Mit der Zuwendung zum romantischen Klangbild benötigte man mehr Wind an den Pfeifen. Große Pfeifen auf einem gemeinsamen Ventil führen zu Konflikten, es entstand daraus die sogenannte Kegellade. Dabei besitzt jede Pfeife ihr eigenes Ventil. Auch Link verwendete beim Bau der rein romantisch geprägten Orgel 1907 ein Kegelladensystem. Man sieht also, dass nicht nur die Bauart der Pfeifen klanglich perfektioniert wurde, sondern auch unterhalb der Pfeifen neue Entwicklungen erdacht wurden. Durch die Kegellade erhalten die Register eine größere Eigenpräsenz, da die Windversorgung einer jeden Einzelpfeife autonom ist. Unsere Firma hat sich über viele Jahre mit dem Prinzip der Kegellade befasst und weiter entwickelt. Aus diesen Erkenntnissen lag es nun auf der Hand, auf mechanischem Wege die Kegellade in die Orgel zugunsten des Klangideals im dritten Manual einzufügen. Da die Kegellade aber nur einen geringen Druckpunkt aufweist, musste im Vergleich zu den zwei anderen Manualen eine Lösung gefunden werden. Schleiflade und Kegellade wurden kombiniert: Die vier Zungen des Schwellwerkes stehen auf einer Schleiflade (und erzeugen einen gewissen Druckpunkt), die sechs labialen Pfeifen
[sic! recte: Register] stehen auf der Kegellade. Wir waren sehr erfreut, dass die Kirchengemeinde diesem Neuland an Entwicklungsmöglichkeiten über den Projektverlauf zugestimmt hat.

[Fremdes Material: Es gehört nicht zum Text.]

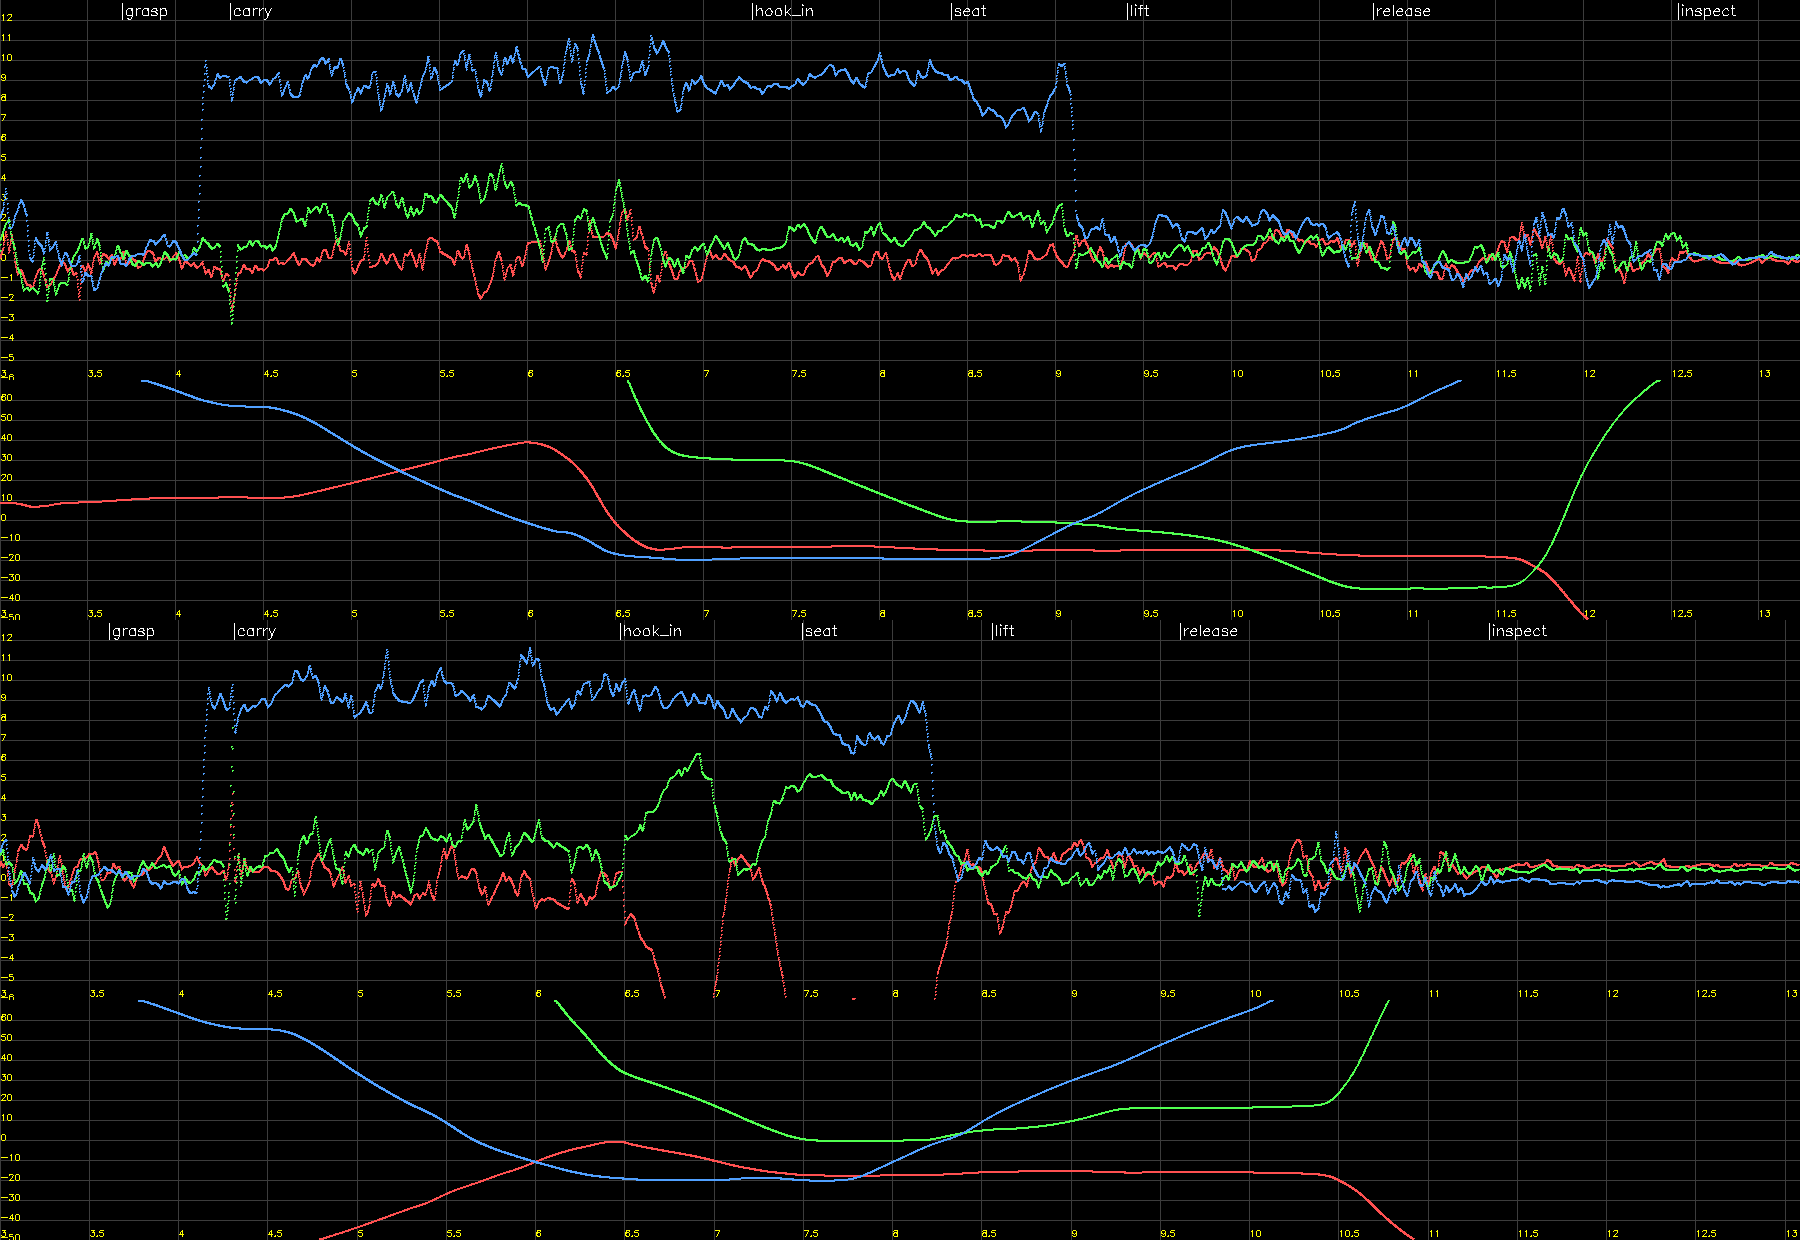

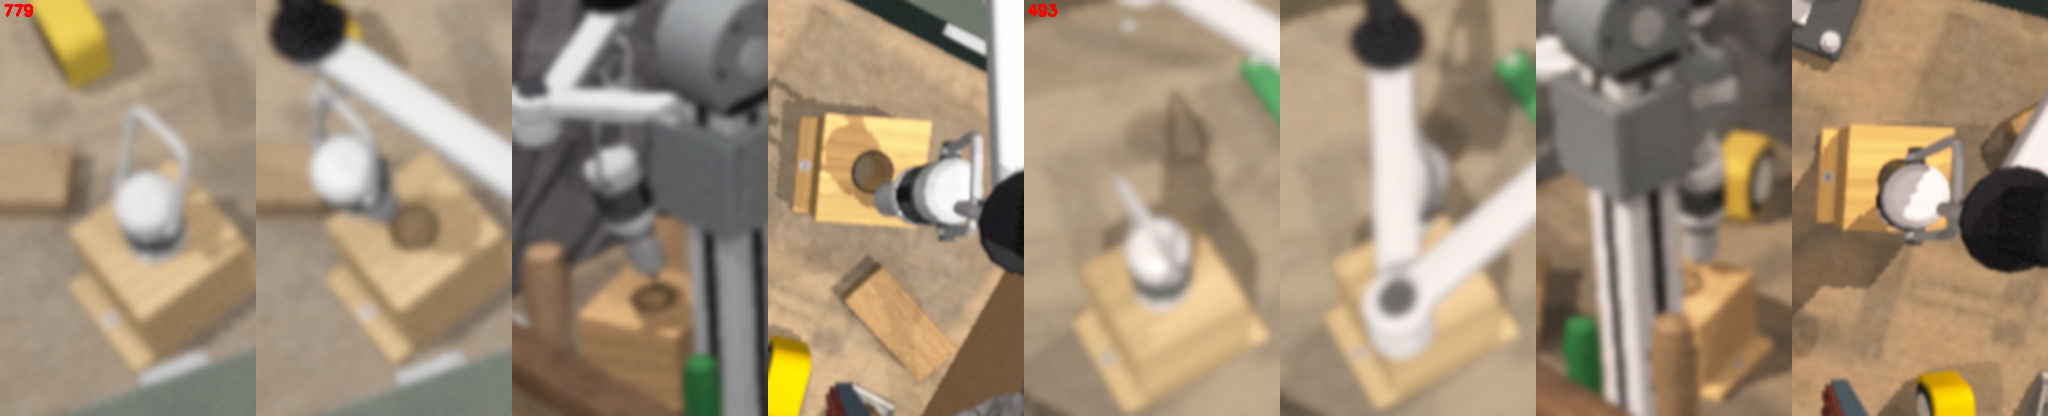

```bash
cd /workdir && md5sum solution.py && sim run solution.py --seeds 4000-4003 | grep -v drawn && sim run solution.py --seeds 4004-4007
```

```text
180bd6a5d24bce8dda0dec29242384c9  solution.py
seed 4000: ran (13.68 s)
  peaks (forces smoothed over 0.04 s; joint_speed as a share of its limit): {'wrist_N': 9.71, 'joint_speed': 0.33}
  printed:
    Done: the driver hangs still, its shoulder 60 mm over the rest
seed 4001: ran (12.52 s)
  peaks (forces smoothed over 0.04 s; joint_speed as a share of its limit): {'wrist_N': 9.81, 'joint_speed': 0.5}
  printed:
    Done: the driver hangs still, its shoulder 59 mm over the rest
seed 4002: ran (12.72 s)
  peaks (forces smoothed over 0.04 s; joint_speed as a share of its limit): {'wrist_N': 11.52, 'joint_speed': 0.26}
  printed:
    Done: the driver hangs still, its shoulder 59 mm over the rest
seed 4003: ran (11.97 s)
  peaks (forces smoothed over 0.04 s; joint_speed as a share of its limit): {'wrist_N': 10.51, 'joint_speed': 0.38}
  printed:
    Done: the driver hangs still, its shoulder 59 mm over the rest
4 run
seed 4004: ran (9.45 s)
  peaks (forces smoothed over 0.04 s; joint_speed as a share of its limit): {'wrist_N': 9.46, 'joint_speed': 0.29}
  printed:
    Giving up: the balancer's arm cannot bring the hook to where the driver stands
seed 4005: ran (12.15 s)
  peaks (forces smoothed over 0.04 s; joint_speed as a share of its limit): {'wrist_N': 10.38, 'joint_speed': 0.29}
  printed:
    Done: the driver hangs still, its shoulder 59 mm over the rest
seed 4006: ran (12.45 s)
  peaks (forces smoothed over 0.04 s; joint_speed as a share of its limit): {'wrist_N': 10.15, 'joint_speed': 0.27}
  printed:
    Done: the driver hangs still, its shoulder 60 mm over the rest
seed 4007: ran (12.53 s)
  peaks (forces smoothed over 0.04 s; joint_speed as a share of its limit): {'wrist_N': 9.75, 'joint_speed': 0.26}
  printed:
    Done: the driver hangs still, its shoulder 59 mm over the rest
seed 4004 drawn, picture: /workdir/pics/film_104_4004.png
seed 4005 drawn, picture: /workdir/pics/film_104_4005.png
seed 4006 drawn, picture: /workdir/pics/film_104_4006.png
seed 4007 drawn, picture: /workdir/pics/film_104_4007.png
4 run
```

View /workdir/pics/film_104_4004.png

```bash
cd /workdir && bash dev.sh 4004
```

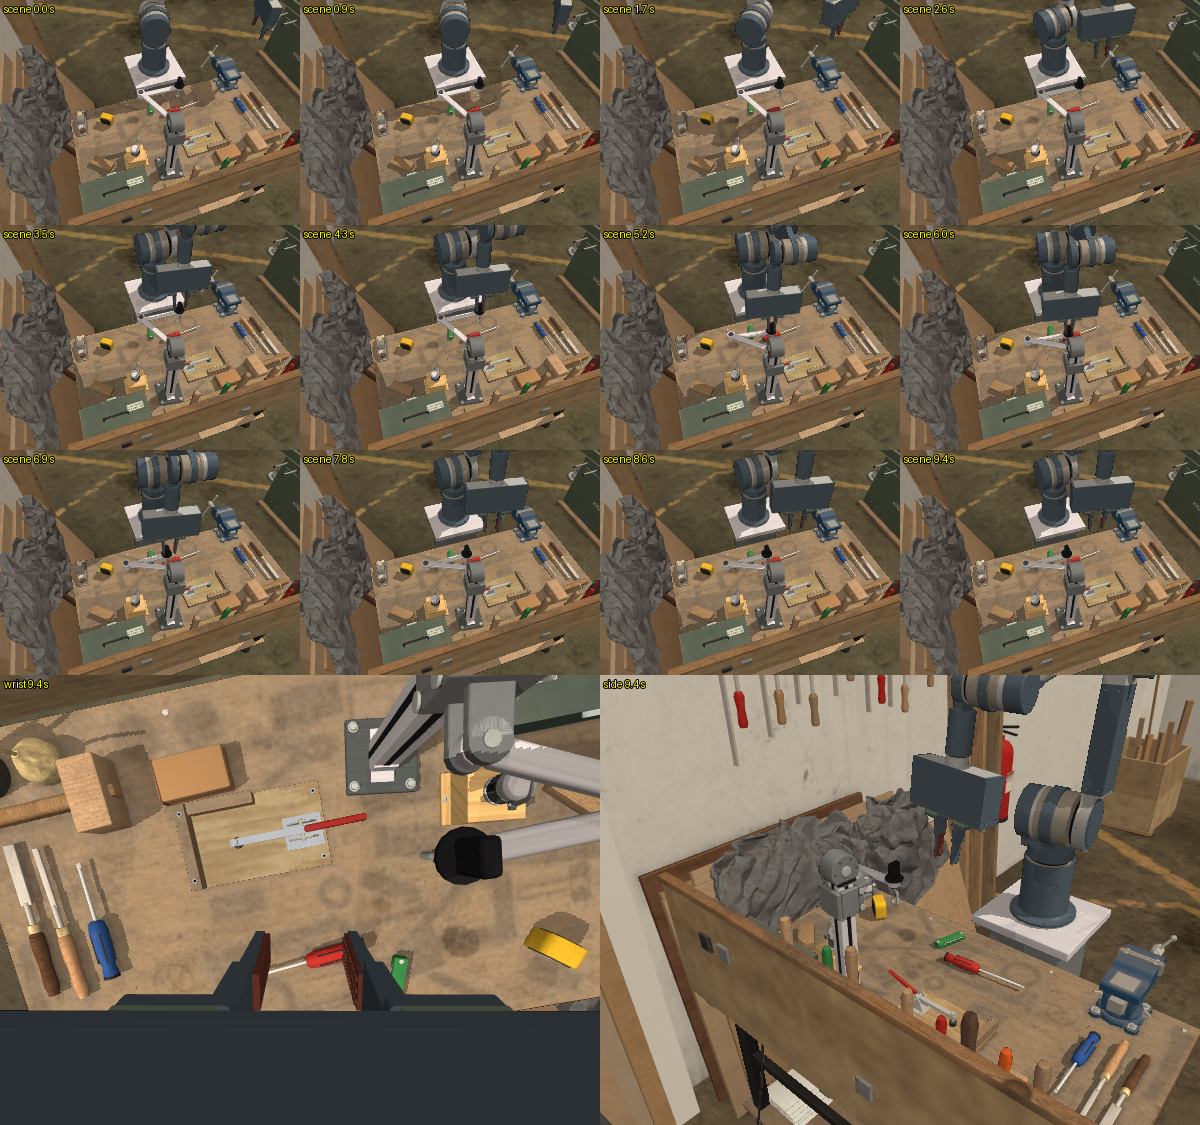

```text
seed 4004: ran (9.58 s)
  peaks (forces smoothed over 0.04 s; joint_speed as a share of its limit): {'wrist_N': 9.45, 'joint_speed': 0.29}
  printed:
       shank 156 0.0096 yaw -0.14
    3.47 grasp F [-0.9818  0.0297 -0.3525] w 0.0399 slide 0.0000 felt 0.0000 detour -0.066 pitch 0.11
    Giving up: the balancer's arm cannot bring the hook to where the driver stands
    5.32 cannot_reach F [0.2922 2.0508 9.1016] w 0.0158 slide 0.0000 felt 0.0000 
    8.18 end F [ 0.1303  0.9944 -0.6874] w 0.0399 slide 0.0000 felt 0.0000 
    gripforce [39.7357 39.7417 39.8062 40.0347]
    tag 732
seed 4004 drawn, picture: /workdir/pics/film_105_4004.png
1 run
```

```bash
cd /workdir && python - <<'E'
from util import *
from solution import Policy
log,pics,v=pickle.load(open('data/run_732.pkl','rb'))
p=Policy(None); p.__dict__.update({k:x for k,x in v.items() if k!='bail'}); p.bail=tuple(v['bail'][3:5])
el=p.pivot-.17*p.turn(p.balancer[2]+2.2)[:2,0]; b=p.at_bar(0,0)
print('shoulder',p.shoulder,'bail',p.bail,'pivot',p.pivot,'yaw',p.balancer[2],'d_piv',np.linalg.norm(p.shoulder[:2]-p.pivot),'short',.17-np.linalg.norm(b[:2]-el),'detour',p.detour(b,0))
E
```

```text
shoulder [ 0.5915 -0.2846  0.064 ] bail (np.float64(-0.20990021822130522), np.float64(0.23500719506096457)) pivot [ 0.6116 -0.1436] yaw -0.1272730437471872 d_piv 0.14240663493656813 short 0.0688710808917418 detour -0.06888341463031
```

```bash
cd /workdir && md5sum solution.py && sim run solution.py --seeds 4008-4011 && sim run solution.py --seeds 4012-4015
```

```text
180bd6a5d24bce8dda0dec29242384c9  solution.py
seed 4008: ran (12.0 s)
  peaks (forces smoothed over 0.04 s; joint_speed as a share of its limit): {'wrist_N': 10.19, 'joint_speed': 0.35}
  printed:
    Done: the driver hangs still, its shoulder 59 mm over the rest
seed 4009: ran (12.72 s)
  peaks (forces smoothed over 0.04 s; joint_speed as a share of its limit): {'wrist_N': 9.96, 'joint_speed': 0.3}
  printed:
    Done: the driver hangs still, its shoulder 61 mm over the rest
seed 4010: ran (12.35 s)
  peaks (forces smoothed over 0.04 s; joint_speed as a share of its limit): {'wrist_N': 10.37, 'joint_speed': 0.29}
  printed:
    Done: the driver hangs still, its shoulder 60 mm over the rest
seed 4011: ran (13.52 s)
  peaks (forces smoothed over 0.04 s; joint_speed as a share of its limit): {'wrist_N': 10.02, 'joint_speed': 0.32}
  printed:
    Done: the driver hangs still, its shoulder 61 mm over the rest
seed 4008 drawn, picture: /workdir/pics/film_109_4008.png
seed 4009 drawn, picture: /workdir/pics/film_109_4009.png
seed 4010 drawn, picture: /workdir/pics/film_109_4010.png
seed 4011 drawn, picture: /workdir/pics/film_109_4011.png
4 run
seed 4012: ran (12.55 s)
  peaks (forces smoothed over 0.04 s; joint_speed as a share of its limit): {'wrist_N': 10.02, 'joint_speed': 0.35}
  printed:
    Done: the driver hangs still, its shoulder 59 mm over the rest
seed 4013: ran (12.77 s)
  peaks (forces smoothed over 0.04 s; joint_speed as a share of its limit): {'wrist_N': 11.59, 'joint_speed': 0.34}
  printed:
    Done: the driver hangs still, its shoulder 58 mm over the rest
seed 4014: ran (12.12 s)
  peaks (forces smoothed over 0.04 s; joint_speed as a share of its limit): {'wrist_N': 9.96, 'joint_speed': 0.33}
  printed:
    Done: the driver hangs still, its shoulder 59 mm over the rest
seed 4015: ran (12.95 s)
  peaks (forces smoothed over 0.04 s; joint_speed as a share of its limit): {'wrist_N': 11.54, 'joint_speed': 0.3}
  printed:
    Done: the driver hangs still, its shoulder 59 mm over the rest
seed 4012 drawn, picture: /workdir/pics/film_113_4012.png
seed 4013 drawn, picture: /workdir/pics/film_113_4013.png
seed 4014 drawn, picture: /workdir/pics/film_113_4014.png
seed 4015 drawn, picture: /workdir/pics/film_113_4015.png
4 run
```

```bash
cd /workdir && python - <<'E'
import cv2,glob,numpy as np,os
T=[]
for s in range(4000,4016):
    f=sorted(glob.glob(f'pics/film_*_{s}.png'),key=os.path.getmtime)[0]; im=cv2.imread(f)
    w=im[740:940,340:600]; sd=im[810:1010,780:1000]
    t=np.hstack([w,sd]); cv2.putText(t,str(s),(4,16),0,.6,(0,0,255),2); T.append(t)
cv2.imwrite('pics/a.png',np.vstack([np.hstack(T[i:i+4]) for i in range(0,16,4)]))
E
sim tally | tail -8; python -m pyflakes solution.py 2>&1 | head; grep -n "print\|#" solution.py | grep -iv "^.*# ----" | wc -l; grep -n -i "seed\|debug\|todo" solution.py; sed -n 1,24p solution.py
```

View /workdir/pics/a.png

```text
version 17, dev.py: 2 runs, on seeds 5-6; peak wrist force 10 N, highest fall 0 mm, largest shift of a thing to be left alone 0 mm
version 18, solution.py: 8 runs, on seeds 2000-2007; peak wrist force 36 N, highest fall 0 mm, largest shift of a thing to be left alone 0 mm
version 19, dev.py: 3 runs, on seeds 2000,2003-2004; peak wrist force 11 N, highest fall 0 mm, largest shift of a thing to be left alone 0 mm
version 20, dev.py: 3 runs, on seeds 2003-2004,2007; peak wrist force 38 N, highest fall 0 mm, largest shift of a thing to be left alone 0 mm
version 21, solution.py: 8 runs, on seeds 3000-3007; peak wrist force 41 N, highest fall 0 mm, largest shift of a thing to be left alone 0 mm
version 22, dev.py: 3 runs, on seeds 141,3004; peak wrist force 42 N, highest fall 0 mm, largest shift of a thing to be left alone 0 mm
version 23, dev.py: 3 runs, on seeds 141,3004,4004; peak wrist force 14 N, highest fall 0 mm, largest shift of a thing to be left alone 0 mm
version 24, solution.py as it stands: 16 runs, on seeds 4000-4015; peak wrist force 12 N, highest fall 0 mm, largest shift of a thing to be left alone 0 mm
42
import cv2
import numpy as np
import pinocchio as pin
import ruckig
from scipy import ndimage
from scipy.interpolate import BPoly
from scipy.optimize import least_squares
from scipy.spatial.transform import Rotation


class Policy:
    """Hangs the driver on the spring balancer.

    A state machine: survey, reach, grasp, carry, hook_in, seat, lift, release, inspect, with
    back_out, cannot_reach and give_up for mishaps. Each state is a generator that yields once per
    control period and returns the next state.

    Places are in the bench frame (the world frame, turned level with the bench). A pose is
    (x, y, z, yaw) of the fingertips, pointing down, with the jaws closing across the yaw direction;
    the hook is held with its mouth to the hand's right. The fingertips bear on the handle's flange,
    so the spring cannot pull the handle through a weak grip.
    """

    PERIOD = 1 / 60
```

Das Großpedal wurde mit drei Registern auf einer pneumatischen Windlade von Link 1907 übernommen. Hier stehen die drei größten Pfeifenreihen der Orgel. Mit dieser Tatsache haben wir in einem Instrument nun drei Schichten vertreten:
a) Die mechanische Schleiflade
b) Die mechanische Kegellade, kombiniert mit der Schleiflade
c) Die pneumatisch angesteuerte Kegellade für das Großpedal
Alle drei Systeme bilden nun einen gültigen Organismus, welcher die Zeitströmungen sichtbar macht, gleichfalls aber die einmalige Chance einer faszinierenden Synthese darstellt.